Figure 8: US federal budget interest expenses[xiii]
Consequence 4: Reshoring Supply Chains
When the pandemic hit and Americans ran out of masks and other PPE, it became clear to everyone that hyper-globalized, just-in-time supply chains had made this country vulnerable. Making things in America, even if they cost a little more, provided security of supply. In other cases, removing the shipping cost of things made an ocean away and instead manufacturing them near their point of consumption made economic sense. Layering in rising geopolitical tensions, especially in the US-China New Cold War and the Russo-Ukrainian conflict, and many corporations are relocating their supply chain to America. The terms “reshoring”, “friendshoring”, and “nearshoring” have skyrocketed in recent corporate earnings calls.
Figure 9: Rise in corporate bosses mentioning reshoring supply chains in earnings calls[xiv]
Consequence 5: Technological Acceleration
The COVID-19 pandemic catapulted the world forward technologically one decade. The geography of work was reshaped with Zoom meetings. Will work travel ever fully recover? Will offices in city centers ever be viable again? QR codes in lieu of menus are commonplace at restaurants, as is ordering fast food ahead from your smartphone. Even your Boomer parents are embracing ecommerce and ordering curbside from the big box store. The rapid rollout of mRNA vaccines has turbocharged the biotech sector. In many cases, these tech-enabled adaptations are better, faster, and cheaper than the old way of doing things. Better yet, it has recalibrated the population’s expectations about what tech can do. Technological innovation may be the lasting legacy of the COVID-19 pandemic.

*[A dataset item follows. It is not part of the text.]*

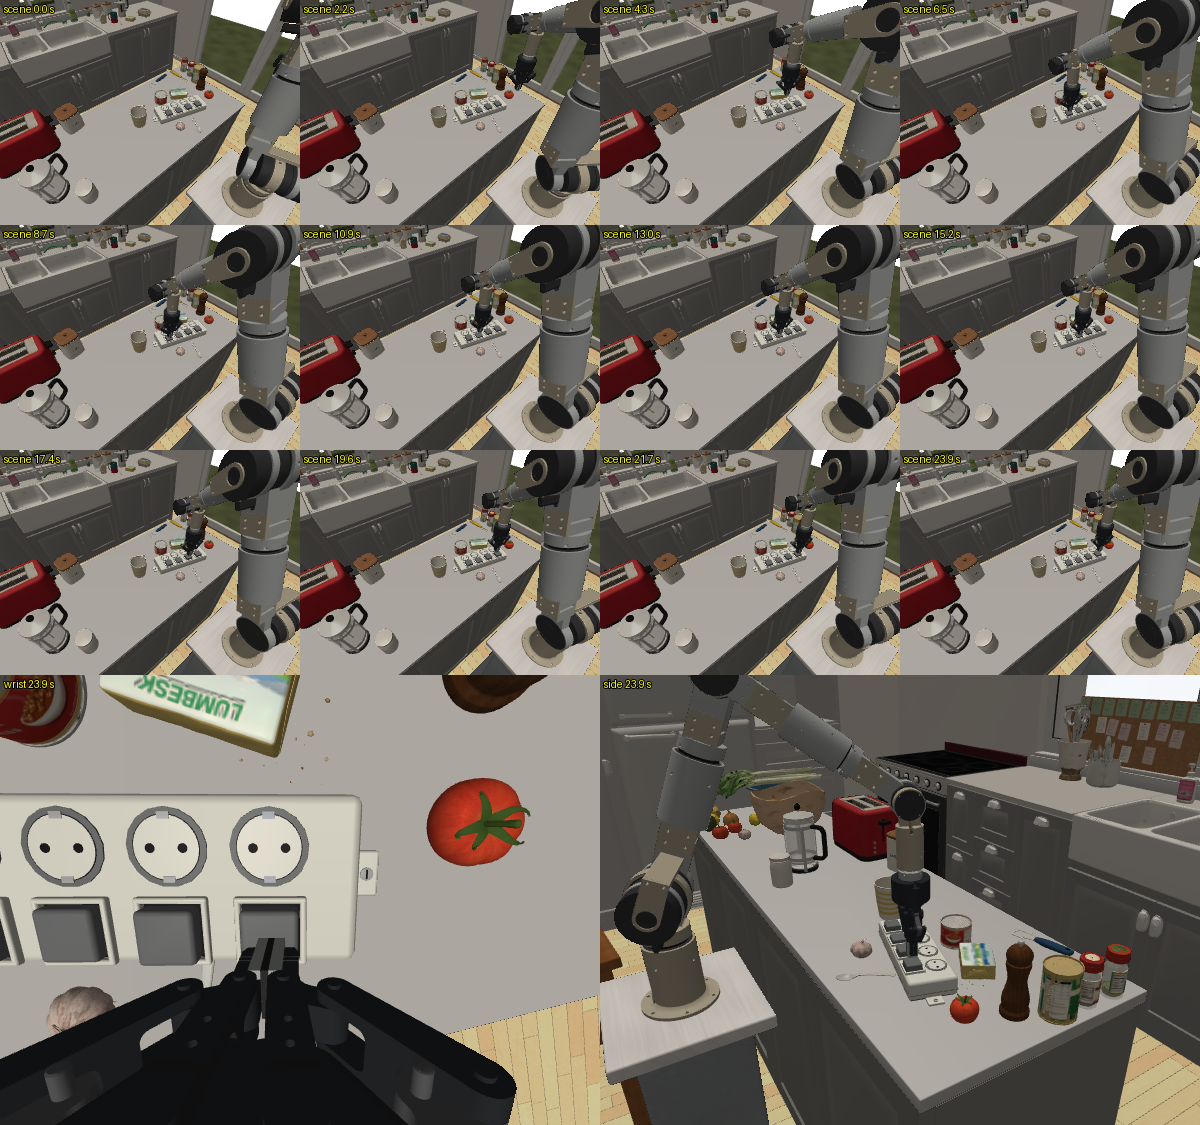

Figure 10: Explosion of data stored in the cloud[xv]
Up Next
In the seventh and final installment of the US economy series, Ad Astra will explore the economic dimensions of the failing US healthcare system, before turning to solutions.
[i] Kahl, Colin, and Thomas J. Wright. Aftershocks: Pandemic Politics and the End of the Old International Order. St. Martin's Press, 2021.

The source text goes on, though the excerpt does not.